天才究竟因何而生?据传达·芬奇从师学艺时异常刻苦,腰带上总是系着一个笔记本,本子上画满了人的面孔、躯干、动植物的速写,写满了寓言、格言以及哲学、科学和文学札记。虽然他师从佛罗伦萨著名的画家、雕刻家安德烈·委罗基奥,但实际上委氏的绘画生涯却早早因他绽放的光芒而终结。一部《基督洗礼》由当时的师徒二人合作完成,达·芬奇负责画其中一个天使并因此初露锋芒。他笔下的天使形态自然,表情活泼,栩栩如生,一扫中世纪以来宗教画作人物形象刻板、表情定式之阴霾。委氏对这个年轻学生惊人的技艺赞叹不已,深觉后生可畏,自此不碰画笔,专事雕刻。
天才往往是不世出的精品,唯有上帝才知道精神与意境这类东西是如何跨越时空在陌生人之间流转的。想象一下当青年达·芬奇驻足于卡兰奇卡小教堂壁画前,那个透视画法、衣纹下准确表现人体结构、广泛应用明暗技巧之第一人,像流星一样存在于绘画史的天才马萨乔是不是正应了上帝之意旨将自己未竟的天赋在这一刻一并让渡于他。完美的人物造型、空间的表现、画面的构图以及生动的写实主义气息,成为后世达·芬奇的绘画风格。
1481年,达·芬奇为圣多那托修道院制作了祭坛画《博士来拜》,这是他早期在佛罗伦萨创作的最成功的作品。该画取材于《新约》,说的是东方三圣贤看到一颗奇特的星星,他们从中得知救世主降生了,于是便前来礼拜刚刚出世的圣婴。这类题材在其时颇为流行,但画家往往不能摆脱宗教绘画图解故事之陋习(这是始自公元六世纪或者更早,基督教文化传播过程中的集体无意识),而达·芬奇的作品在这方面却有突破。他着力描绘人们对救世主降临所表现出来的惊喜激动情绪,而这种情绪与画中端庄、安逸、文静的圣母的神情形成对比,互相衬托。画中三位圣贤构成一个较为稳定的三角构图,从而使画中的众多人物得到了完美的统一。

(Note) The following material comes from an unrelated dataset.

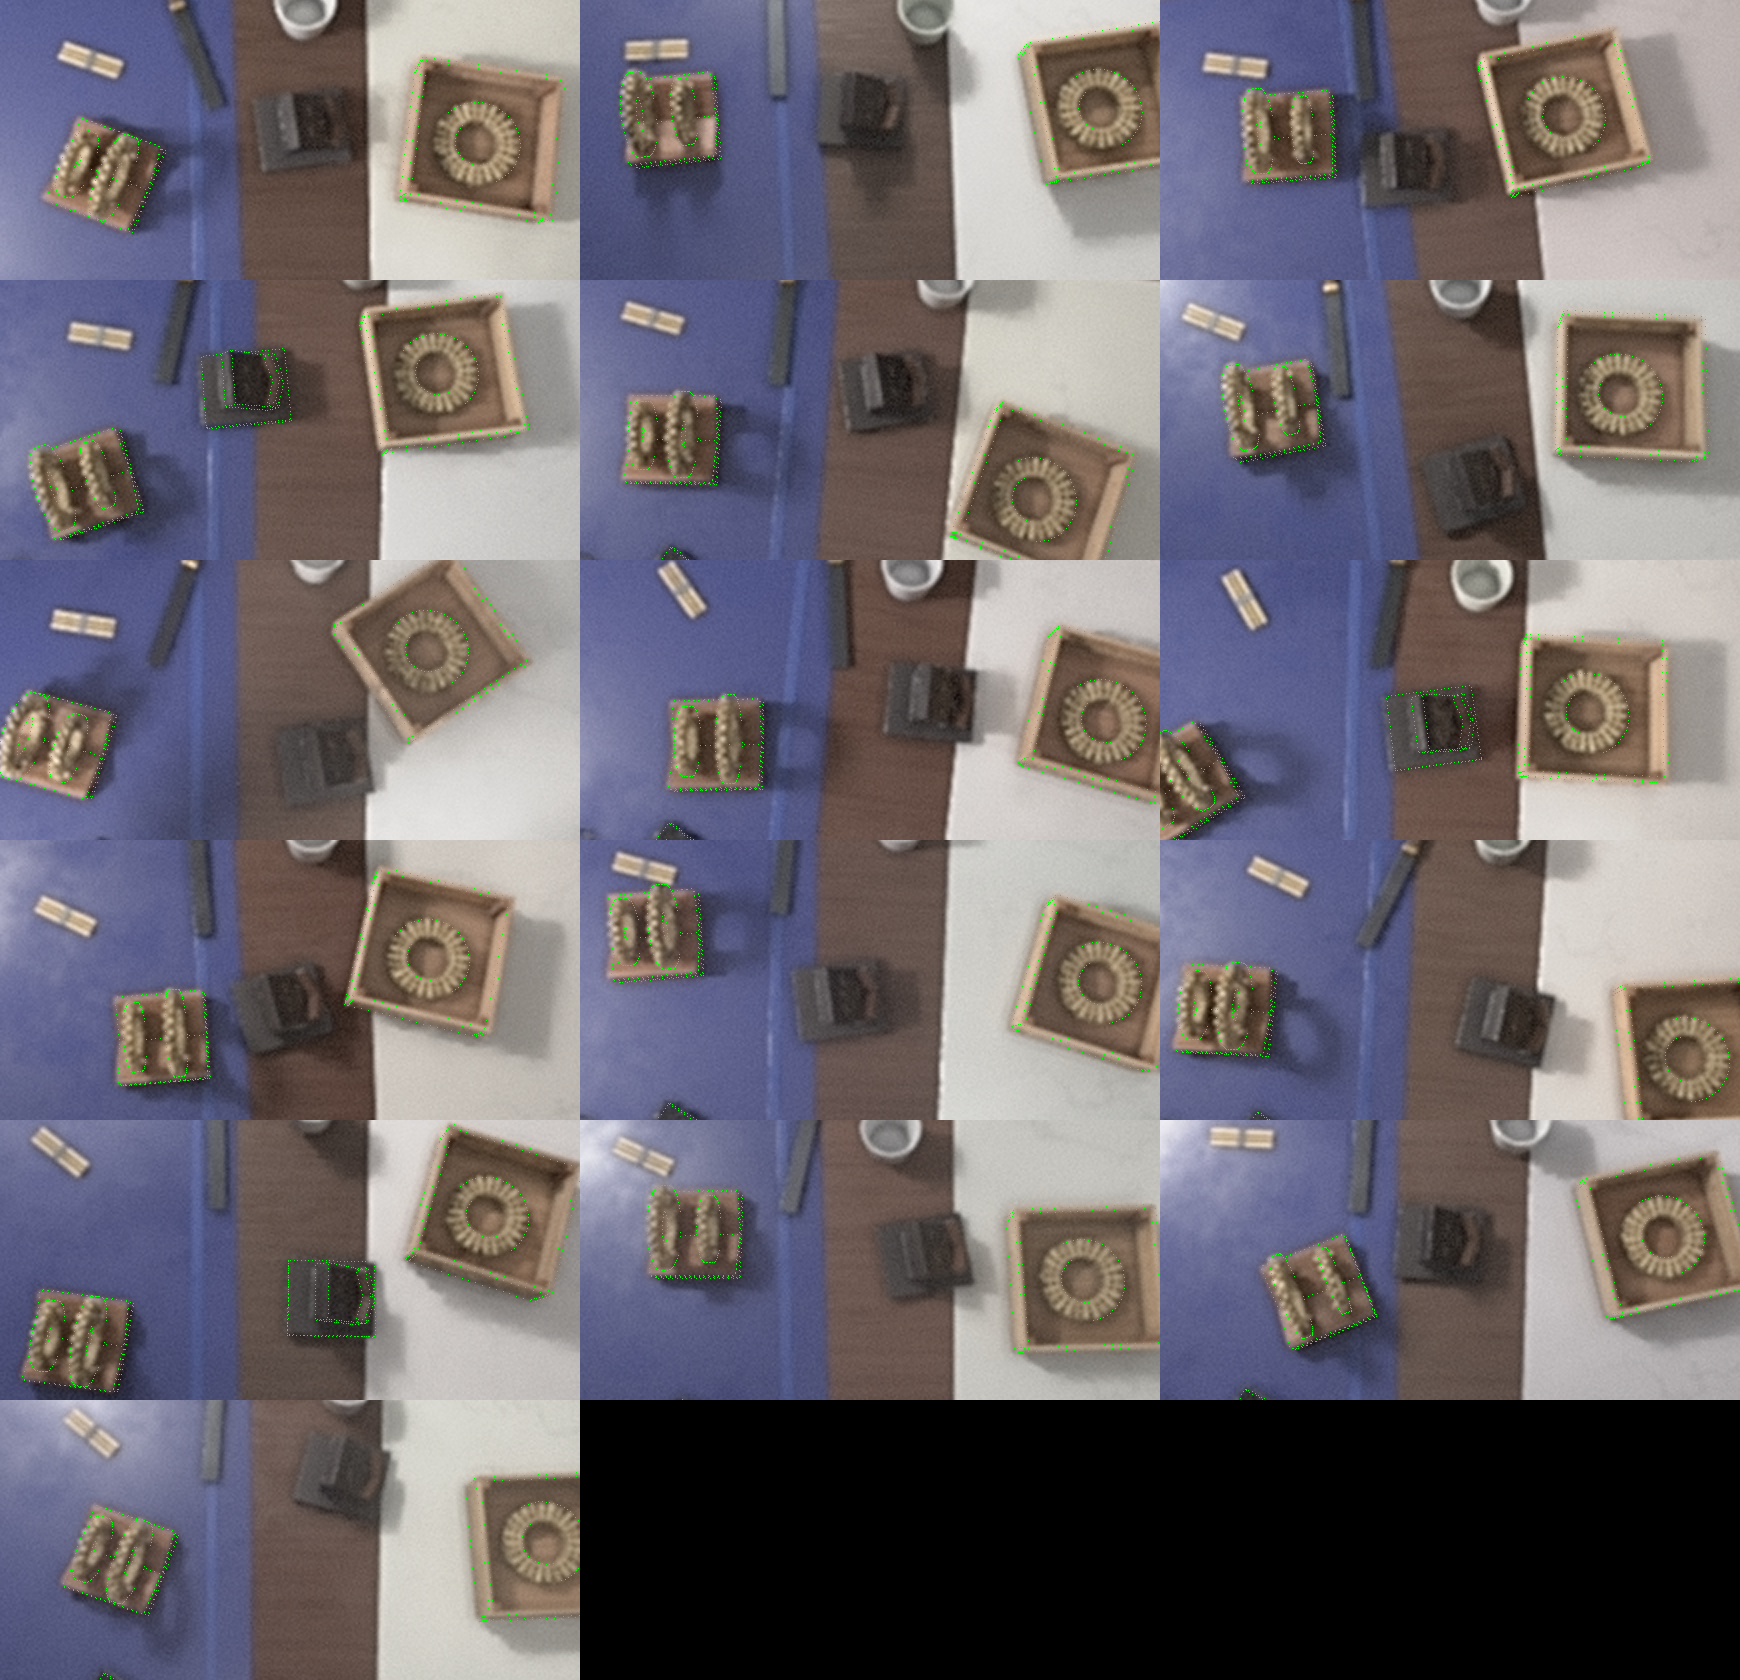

由于佛罗伦萨美第奇家族的式微,达·芬奇创作生涯主要在米兰。这期间的《岩间圣母》充分体现了他富有个性的风格。一改传统宗教画作之风格,画中的玛利亚被描绘成人间一位幸福的母亲,基督则是一个充满生命活力的孩子,天使是一位美丽多姿的少女。人物表情温和自然,整幅作品饱含温情,极具人文主义倾向。他将人物安排在幽静、雄奇的重叠山岩之间,通过三角形构图,同时借助于巧妙的明暗处理,使整个画面完整和谐。米兰岁月最出名的作品当然是《最后的晚餐》,当时各个修道院餐厅的壁面上都有描绘《最后的晚餐》的风俗,达·芬奇的作品画于克拉基阿修道院。据传此作前后用了两年的时光,工期一拖再拖,焦急的修道院院长为此大发雷霆并与达·芬奇发生争执。一直琢磨犹大造型的达·芬奇最后以固执可恶的院长为模特描绘了犹大,总算一扫心中不满。此画巧妙于人物的安排。基督作为整个画面的中心,头稍稍向左偏,右手垂着,左边是善良的约翰,犹大好像被恐惧感觉笼罩着,他左手在桌上胆怯地张开,右手紧紧地抓住钱袋。犹大的邪恶的黑脸和约翰的白脸形成鲜明对照。十二个门徒,三人一组,分成四组;每一个部分又具有波浪式的关联和起伏。画中的背景使中心人物基督产生了浮雕般的效果。基督身后衬着窗子的外光,使所有人物的形体都产生一种立体效果。背景中透视远近法技巧的运用,更加强了这种效果。至于另一幅名画《蒙娜丽莎》则是他回到故乡佛罗伦萨之后的创作了,画家的作品不仅是一种卓越的模仿,更是一种卓越的创造。在佛罗伦萨,晚年的达·芬奇与米开朗基罗有过一次巨人间的对话,米开朗基罗画了一幅《卡希那之战》,另一边则是达·芬奇的《安加利之战》。达·芬奇选取战斗最紧张的瞬间,描绘争夺战旗的战斗,高举的战刀,因愤怒扭曲的脸,嘶鸣的战马,极尽渲染战场上复仇的兽性和粗野的热情。米开朗基罗的画作则表现了一群正在河边洗澡的士兵,在闻知敌军来袭时匆忙应战的场面。古板的佛罗伦萨市政府官员无法适应达·芬奇画作中展现出的高度激昂的情绪,将竞赛胜利者的荣誉授予年轻的米开朗基罗。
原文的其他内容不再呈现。